Azione e frase ebbero effetto su alcuni tasti del tutto sconosciuti del mio essere, mi sentii svenire dal desiderio. Se non era per la vergogna e la continua paura della mia novella “frociaggine”, mi sarei offerto di masturbarlo, felice, fino a sentirlo esplodere di goduria.

- Girati, - ordinò – che te lo metto in culo ancora.

- Ma... ma... – obiettai, senza convinzione. Il dolore di prima si era diradato e contro la voglia della mente, il mio corpo lo voleva provare ancora.

- Aspetta, - disse Gennaro, - torno subito.

Sentii che si allontanava nel buio a piedi nudi cercando di fare meno rumore possibile. Tornò quasi subito. Poi seppi che aveva messo un po’ d’olio nel tappo della bottiglia, dalla vecchia cucina del nonno.

- Ci metto l’olio e lo appoggio senza farti male!

- Mi raccomando... guarda che prima mi hai spaccato... un bruciore!

- Con l’olio non senti niente, vedrai.

Sbuffai insoddisfatto a causa della sua insistenza. Non lo riconoscevo più. Non era più amichevole, ma aggressivo; una bestia che aveva solo quel cazzo di scopo, mettermelo nuovamente in culo. Purtroppo non vedevo via d’uscita e pregai solo che quella storia così odiosa e complicata finisse. Stanco e scioccato pensai che, il giorno dopo, con una scusa sarei tornato a casa dai miei.

Inutile dire che Gennaro riprese subito le “ostilità”... altro che poco e piano.

Mi spalmò accuratamente l’ano di olio e poi sentii che si massaggiava il glande, subito dopo riprese il solito esercizio del cazzo. Infisso tra le natiche, spingeva sul buco. E che cazzo duro!

Però stavolta tutto era cambiato, mi sembrava di essere diventato un altro, dopo qualche attimo di piacevole pressione, la sua capocchia mi aprì con poco fastidio ed estrema semplicità. Si fermò. Lasciò che il mio sfintere si dilatasse spontaneamente, poi disse:

- Premi come se volessi fare cacca, non ti faccio male, poi vedi.

Cercai di capire e accontentarlo, convinto che fosse quasi un gioco, per espellere il grosso fragolone che mi aveva ficcato indietro. Ma non andò così. Gennarino si dimostrò assai esperto: in realtà mi fece sì spingere ma solo per ficcare meglio. Anche se molto lentamente, Gennaro mi penetrò fino alla radice del cazzo, fino alle palle, ma non provai particolare dolore, anzi, quello scivolare infinito era godurioso. Mi pareva che un lungo serpente si facesse strada, senza sforzo, nelle mie viscere fino a toccarmi l’osso sacro, dandomi solo un lievissimo fastidio.

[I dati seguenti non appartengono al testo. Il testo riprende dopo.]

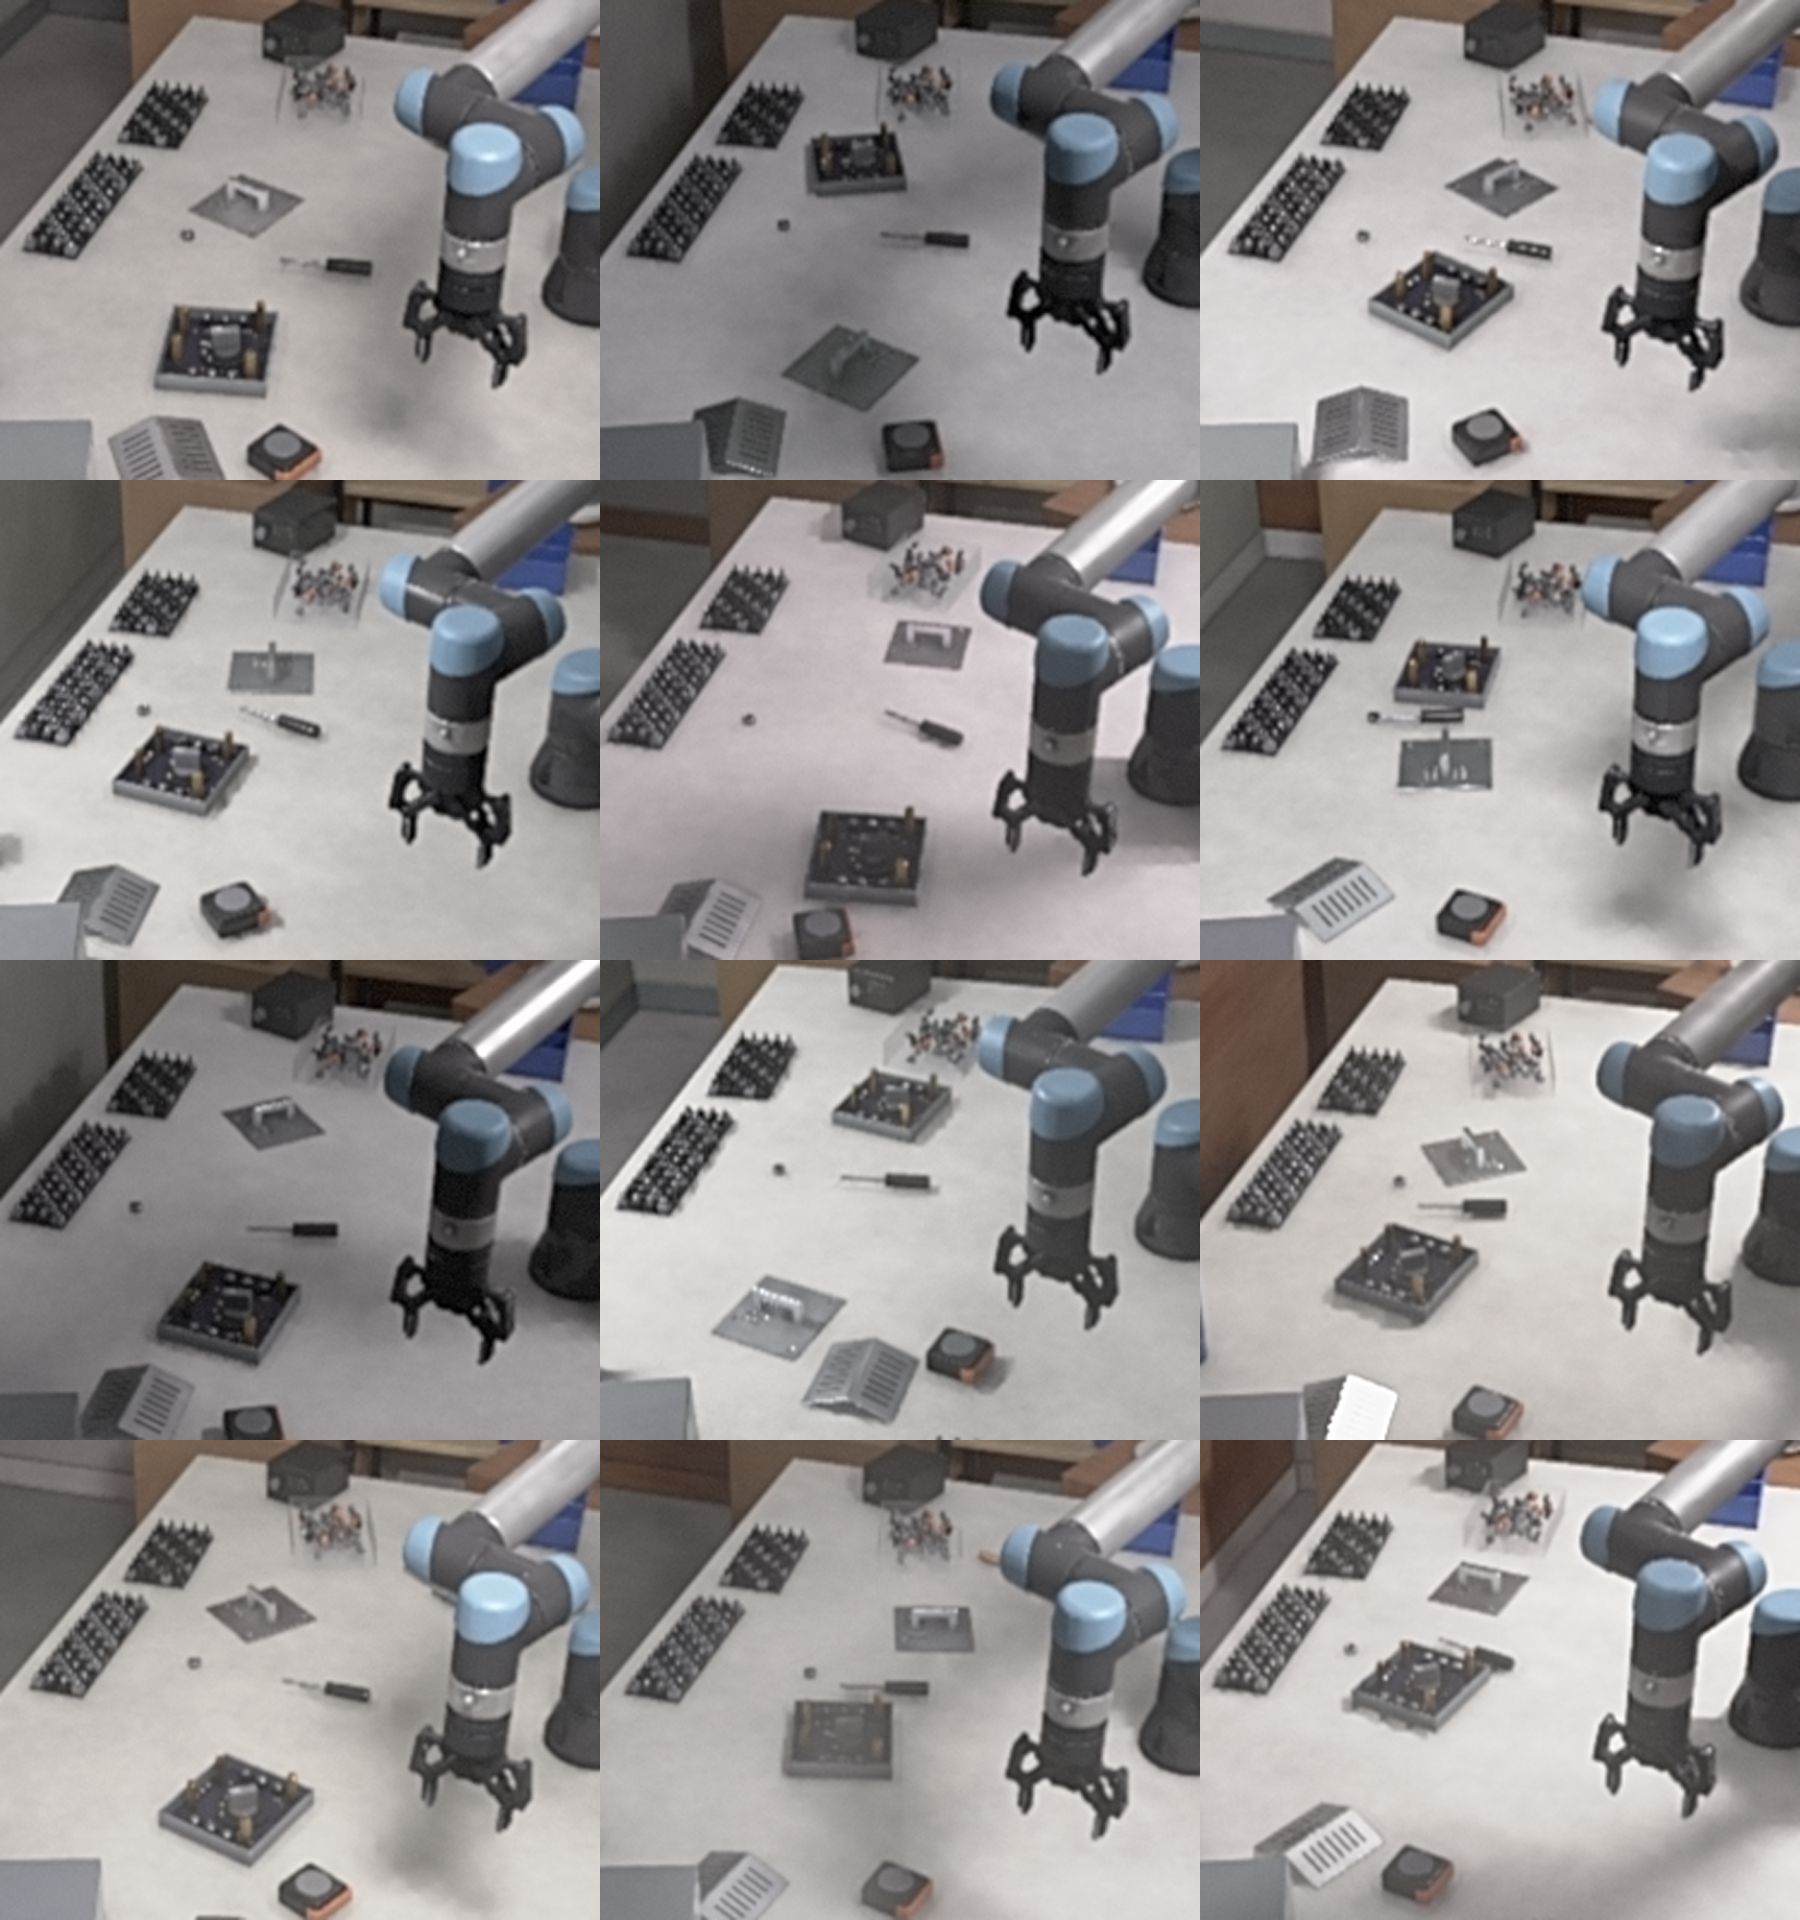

Dopo qualche minuto lo scivolìo di mio cugino dentro di me continuò, lento e incalzante, senza crearmi più traumi. Quando capì che ero del tutto suo, m’indirizzò con le mani nella posizione che desiderava. Mi ritrovai di schiena, col cazzo ancora ficcato inesorabilmente in culo.

- Sollevati un poco, - disse – che entra meglio...

Ancora una volta lo accontenti, inarcandomi e rendendomi più disponibile al suo piacere. Era un leggero sollievo pensare che stavo facendo le cose meccanicamente, solo per liberarmi al più presto da quella oppressione.

Probabilmente, mi dissi, il vero frocio è lui, che si accontenta di scopare suo cugino...

Nonostante mi stesse inculando a sangue, ancora non ammettevo, né forse capivo, quanto ne stessi realmente godendo.

Gennaro spinse il cazzo in me in tutti i modi immaginabili: svelto, lento; tutto dentro, tutto fuori... per poi rientrare di botto, riproponendomi senza intoppi la “cerimonia” della “spaccatura”. Finché mi calò addosso, con tutto il peso, e si dovette trattenere per grugnire piano, come una belva ferita, mentre, evidentemente, eiaculava in profondità.